1. How could they think they wouldn't get in trouble with violating privacy like this?

2. What actual practical benefit could the school have from spying on their students at home? Seriously.

Jack Squat
2010-02-19, 12:14 PM
The fact that the School issued the Laptop is irrelevant. This is a Public School. The Police need a warrant to put a wiretap or camera inside somebodies house. I'm not a lawyer, but I have a feeling it doesn't matter if they get the person to unwittingly bring the bug into their house rather than placing it themselves, they still need a warrant to do it. I'm pretty sure a school district doesn't get around that.

Actually, it's entirely relevant. The laptop is school property. They're allowed to "tap" their own property without a warrant.


Also, I don't think this was the kid using the laptop to do "Improper Behavior", because the articles specified that the vice principle used photographs of this behavior as evidence. Even if the student in question WAS using the laptop Improperly, that dosn't change the fact that they are spying on the students.
The NBC article has this little tidbit

So yeah.

I'm only under the impression that the child was using the laptop at the time because I can't think that the school would have grounds to suspend someone for something done off-campus that has no effect on school property. That and there's no way they have the resources to monitor all the computers, so they have to have a way to "flag" suspect cases. Easiest way to do this is by monitoring what's going on with the computer, and alert them or record evidence when something pops up.

Again, I'm not saying this is right - I'm appalled by the idea that some school thought this was a good idea and an effective use of resources. However, the kid could have acted smarter in regards to not getting caught.

Also again, none of this applies if the laptop was not involved in the act itself - though either way this event justifies my paranoid approach when it comes to technology.

Tirian
2010-02-19, 12:17 PM
People here keep saying the kid should have pointed the webcam at a wall, but that's not possible often with lap top built in webcams.
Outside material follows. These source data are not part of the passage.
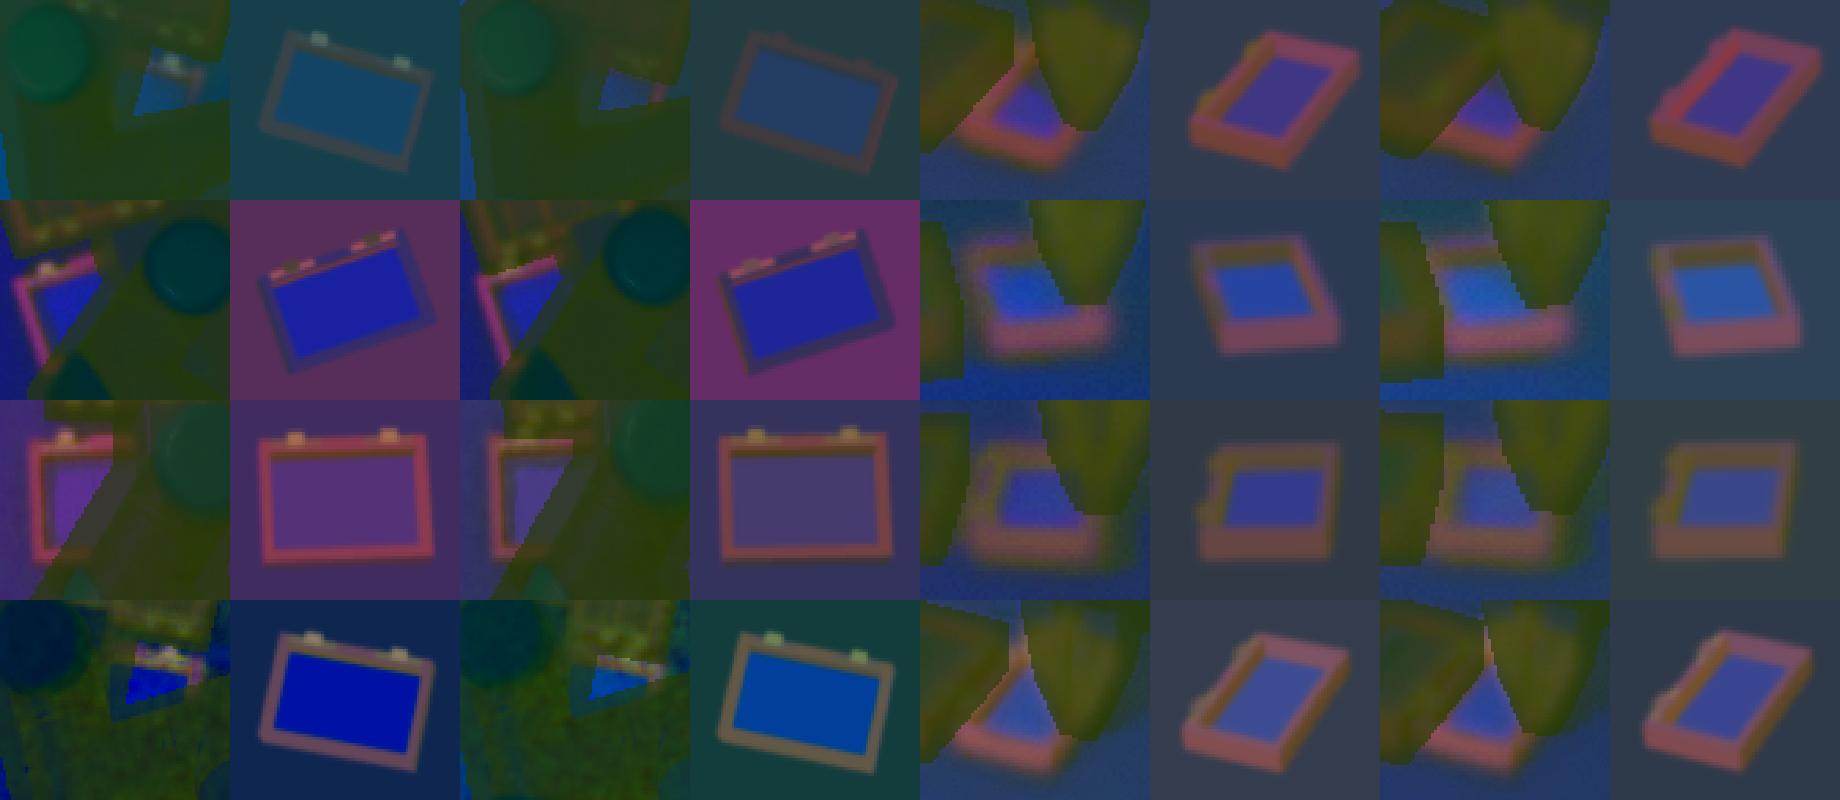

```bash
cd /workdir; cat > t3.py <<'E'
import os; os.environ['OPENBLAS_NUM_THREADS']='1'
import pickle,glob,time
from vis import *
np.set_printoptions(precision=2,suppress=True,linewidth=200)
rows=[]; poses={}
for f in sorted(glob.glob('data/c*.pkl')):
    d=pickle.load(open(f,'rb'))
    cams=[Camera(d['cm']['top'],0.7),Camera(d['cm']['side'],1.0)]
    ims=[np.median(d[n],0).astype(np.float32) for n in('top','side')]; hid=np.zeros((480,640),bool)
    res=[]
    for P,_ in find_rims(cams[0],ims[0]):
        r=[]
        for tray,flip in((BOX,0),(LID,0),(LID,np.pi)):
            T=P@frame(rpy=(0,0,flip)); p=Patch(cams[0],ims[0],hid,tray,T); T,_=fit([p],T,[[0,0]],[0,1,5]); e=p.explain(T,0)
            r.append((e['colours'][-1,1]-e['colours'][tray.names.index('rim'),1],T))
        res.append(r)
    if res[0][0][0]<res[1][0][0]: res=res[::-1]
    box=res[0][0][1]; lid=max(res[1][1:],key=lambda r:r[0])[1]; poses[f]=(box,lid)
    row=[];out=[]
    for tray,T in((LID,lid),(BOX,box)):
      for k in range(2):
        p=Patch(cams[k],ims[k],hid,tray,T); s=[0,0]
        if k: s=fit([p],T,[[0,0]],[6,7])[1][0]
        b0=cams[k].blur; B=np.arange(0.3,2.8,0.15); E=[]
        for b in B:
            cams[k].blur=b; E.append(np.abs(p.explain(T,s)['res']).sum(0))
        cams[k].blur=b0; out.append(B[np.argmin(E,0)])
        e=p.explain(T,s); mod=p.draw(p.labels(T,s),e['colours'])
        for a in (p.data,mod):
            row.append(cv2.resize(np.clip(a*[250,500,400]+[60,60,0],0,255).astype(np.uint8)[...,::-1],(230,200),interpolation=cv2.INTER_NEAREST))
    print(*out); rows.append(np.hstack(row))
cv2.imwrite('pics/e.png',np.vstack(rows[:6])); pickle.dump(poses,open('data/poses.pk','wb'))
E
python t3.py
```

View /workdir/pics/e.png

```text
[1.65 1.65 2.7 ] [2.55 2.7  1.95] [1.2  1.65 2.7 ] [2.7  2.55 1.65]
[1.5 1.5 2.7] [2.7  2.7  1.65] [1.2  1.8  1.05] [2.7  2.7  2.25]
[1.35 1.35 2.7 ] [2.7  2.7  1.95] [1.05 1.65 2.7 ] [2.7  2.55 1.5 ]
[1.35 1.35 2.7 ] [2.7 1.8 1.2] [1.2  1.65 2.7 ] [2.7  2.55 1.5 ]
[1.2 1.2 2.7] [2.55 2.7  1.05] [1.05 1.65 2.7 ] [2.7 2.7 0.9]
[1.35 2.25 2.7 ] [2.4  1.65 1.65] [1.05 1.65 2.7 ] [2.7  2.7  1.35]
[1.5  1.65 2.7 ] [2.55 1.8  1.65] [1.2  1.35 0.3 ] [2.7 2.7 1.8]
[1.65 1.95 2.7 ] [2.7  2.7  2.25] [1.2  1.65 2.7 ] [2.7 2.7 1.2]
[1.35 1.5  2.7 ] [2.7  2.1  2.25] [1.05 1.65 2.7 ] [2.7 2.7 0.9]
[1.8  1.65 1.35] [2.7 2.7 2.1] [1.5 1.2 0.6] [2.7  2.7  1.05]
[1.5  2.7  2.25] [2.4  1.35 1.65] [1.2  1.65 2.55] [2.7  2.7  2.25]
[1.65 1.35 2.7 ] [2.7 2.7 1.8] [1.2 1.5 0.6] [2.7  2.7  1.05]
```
They are only moderately adjustable, in my experience.

Duct tape. Putty.

Seriously, everybody, if you have a webcam and a microphone attached to your laptop, then you NEED a physical way to disable them when you have not made the conscious decision to use them.

BRC
2010-02-19, 12:34 PM
Duct tape. Putty.

Seriously, everybody, if you have a webcam and a microphone attached to your laptop, then you NEED a physical way to disable them when you have not made the conscious decision to use them.
Most people, especially high school students, aren't paranoids. The fact that they COULD have blocked the webcam doesn't mean they should have known they had to.The problem here isn't that the student's weren't putting tape over their webcams, the problem is that the School was using these webcams to spy on students. On the Ars article, there were quite a few comments about things the students should have done to disable the Webcams, including lots of messing around with drivers and executable files.
It's like if somebody's pocket get's picked, and you say "Well it's your fault for not having your wallet on a chain". Would it have been preferable if they had put their wallet on a chain? Yes it would have. But, the blame isn't on the person whose wallet was stolen, it's on the pickpocket. Pickpocket's arn't a natural force that just occurs if you don't take precautions, they're people making choices and taking actions.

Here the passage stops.